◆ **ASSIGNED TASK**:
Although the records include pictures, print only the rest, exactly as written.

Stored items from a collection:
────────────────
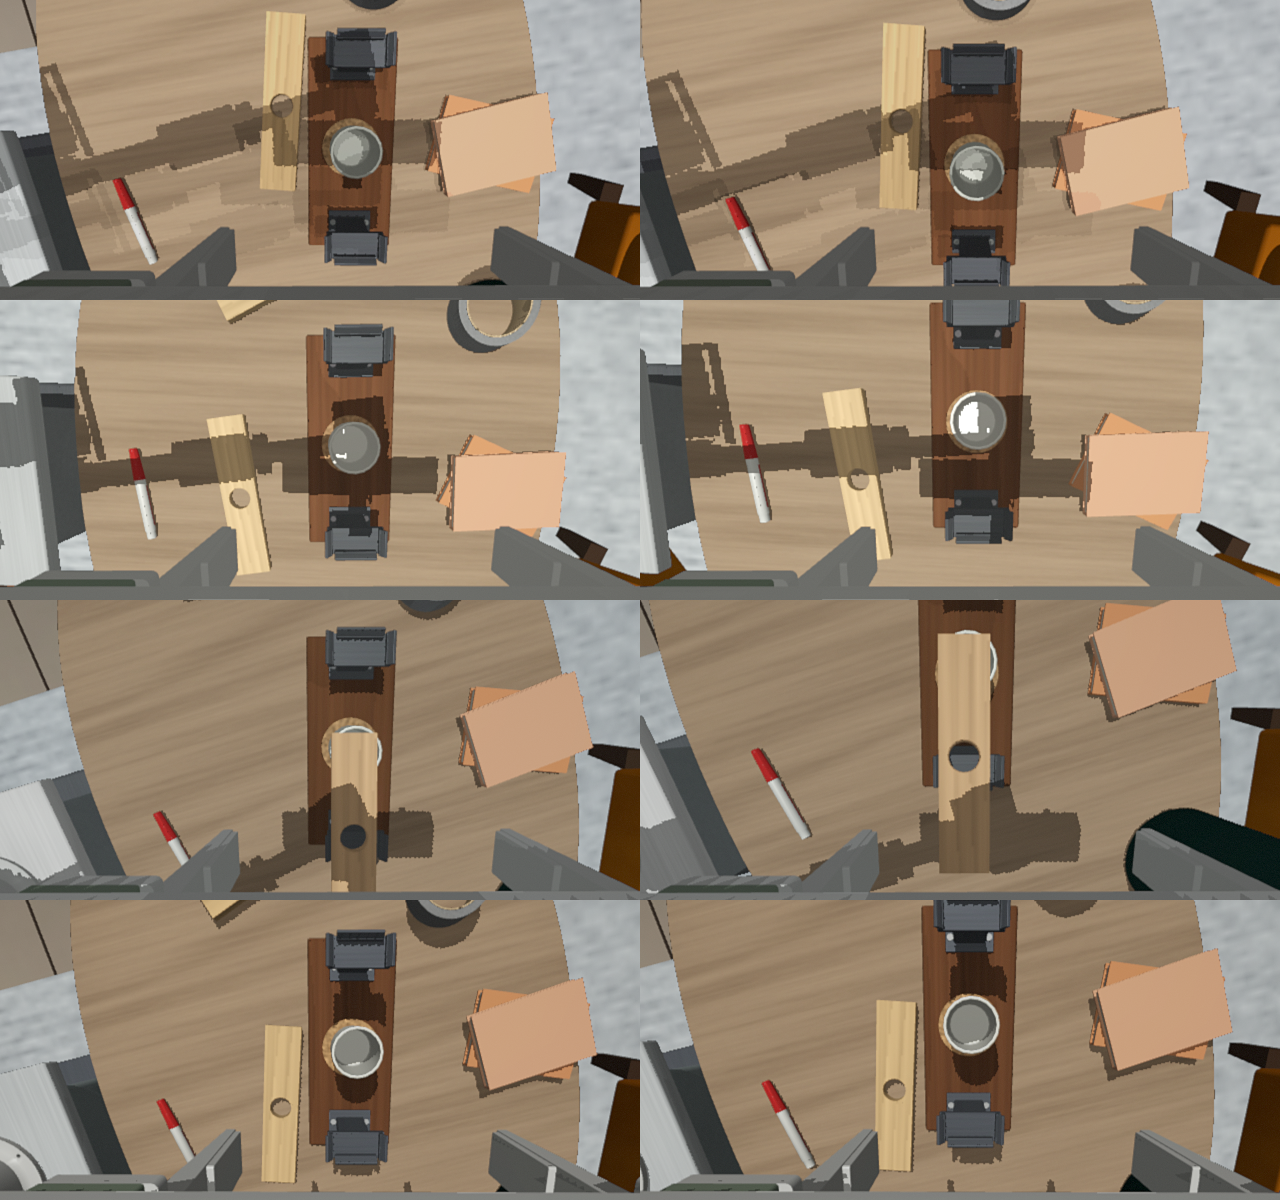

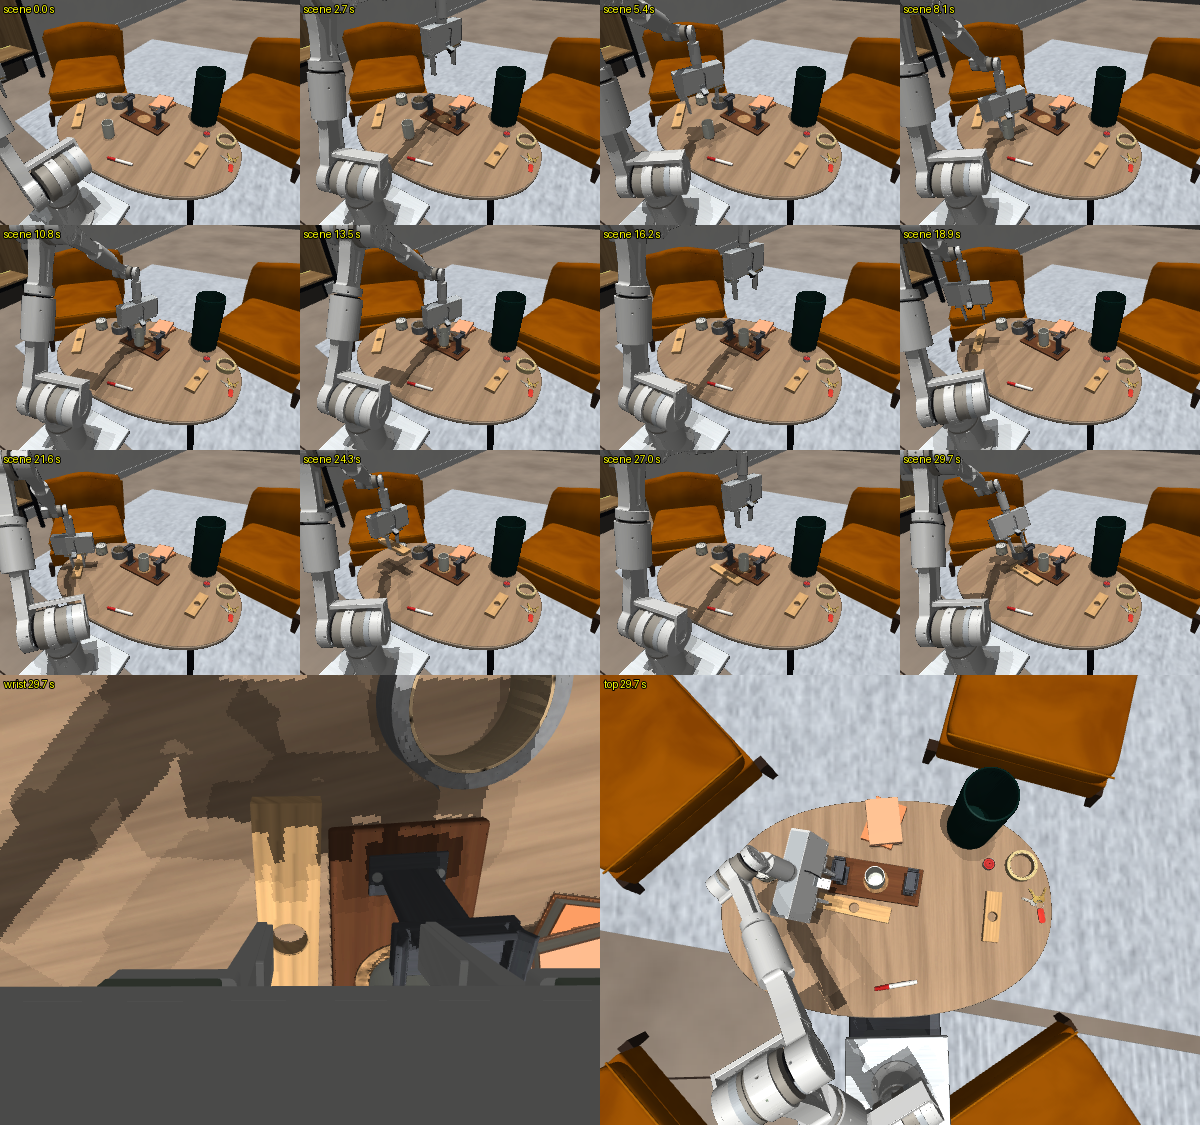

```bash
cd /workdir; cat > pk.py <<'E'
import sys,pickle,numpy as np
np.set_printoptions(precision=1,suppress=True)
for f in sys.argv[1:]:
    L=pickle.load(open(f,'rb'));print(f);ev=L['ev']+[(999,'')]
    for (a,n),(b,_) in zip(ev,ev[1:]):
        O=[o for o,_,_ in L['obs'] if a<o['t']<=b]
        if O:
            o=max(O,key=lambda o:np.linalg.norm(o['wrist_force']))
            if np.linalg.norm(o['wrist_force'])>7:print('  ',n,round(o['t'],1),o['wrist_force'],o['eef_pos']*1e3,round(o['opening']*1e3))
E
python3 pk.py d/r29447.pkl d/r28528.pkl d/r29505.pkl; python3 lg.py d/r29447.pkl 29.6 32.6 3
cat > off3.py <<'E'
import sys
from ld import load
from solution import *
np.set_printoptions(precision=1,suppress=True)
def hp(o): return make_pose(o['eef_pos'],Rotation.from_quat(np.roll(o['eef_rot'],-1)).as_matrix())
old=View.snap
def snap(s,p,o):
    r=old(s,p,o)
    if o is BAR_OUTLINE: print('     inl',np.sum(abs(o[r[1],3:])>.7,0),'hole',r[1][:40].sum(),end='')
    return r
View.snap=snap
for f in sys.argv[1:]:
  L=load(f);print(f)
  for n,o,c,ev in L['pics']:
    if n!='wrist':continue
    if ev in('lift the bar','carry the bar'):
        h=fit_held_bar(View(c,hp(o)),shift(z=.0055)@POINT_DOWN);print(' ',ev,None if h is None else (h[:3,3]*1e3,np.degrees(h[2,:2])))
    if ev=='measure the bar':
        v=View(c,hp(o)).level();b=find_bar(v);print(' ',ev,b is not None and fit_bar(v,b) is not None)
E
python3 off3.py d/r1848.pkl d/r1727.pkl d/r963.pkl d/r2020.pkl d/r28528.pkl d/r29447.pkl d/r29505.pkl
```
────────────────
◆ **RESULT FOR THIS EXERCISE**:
```bash
cd /workdir; cat > pk.py <<'E'
import sys,pickle,numpy as np
np.set_printoptions(precision=1,suppress=True)
for f in sys.argv[1:]:
    L=pickle.load(open(f,'rb'));print(f);ev=L['ev']+[(999,'')]
    for (a,n),(b,_) in zip(ev,ev[1:]):
        O=[o for o,_,_ in L['obs'] if a<o['t']<=b]
        if O:
            o=max(O,key=lambda o:np.linalg.norm(o['wrist_force']))
            if np.linalg.norm(o['wrist_force'])>7:print('  ',n,round(o['t'],1),o['wrist_force'],o['eef_pos']*1e3,round(o['opening']*1e3))
E
python3 pk.py d/r29447.pkl d/r28528.pkl d/r29505.pkl; python3 lg.py d/r29447.pkl 29.6 32.6 3
cat > off3.py <<'E'
import sys
from ld import load
from solution import *
np.set_printoptions(precision=1,suppress=True)
def hp(o): return make_pose(o['eef_pos'],Rotation.from_quat(np.roll(o['eef_rot'],-1)).as_matrix())
old=View.snap
def snap(s,p,o):
    r=old(s,p,o)
    if o is BAR_OUTLINE: print('     inl',np.sum(abs(o[r[1],3:])>.7,0),'hole',r[1][:40].sum(),end='')
    return r
View.snap=snap
for f in sys.argv[1:]:
  L=load(f);print(f)
  for n,o,c,ev in L['pics']:
    if n!='wrist':continue
    if ev in('lift the bar','carry the bar'):
        h=fit_held_bar(View(c,hp(o)),shift(z=.0055)@POINT_DOWN);print(' ',ev,None if h is None else (h[:3,3]*1e3,np.degrees(h[2,:2])))
    if ev=='measure the bar':
        v=View(c,hp(o)).level();b=find_bar(v);print(' ',ev,b is not None and fit_bar(v,b) is not None)
E
python3 off3.py d/r1848.pkl d/r1727.pkl d/r963.pkl d/r2020.pkl d/r28528.pkl d/r29447.pkl d/r29505.pkl
```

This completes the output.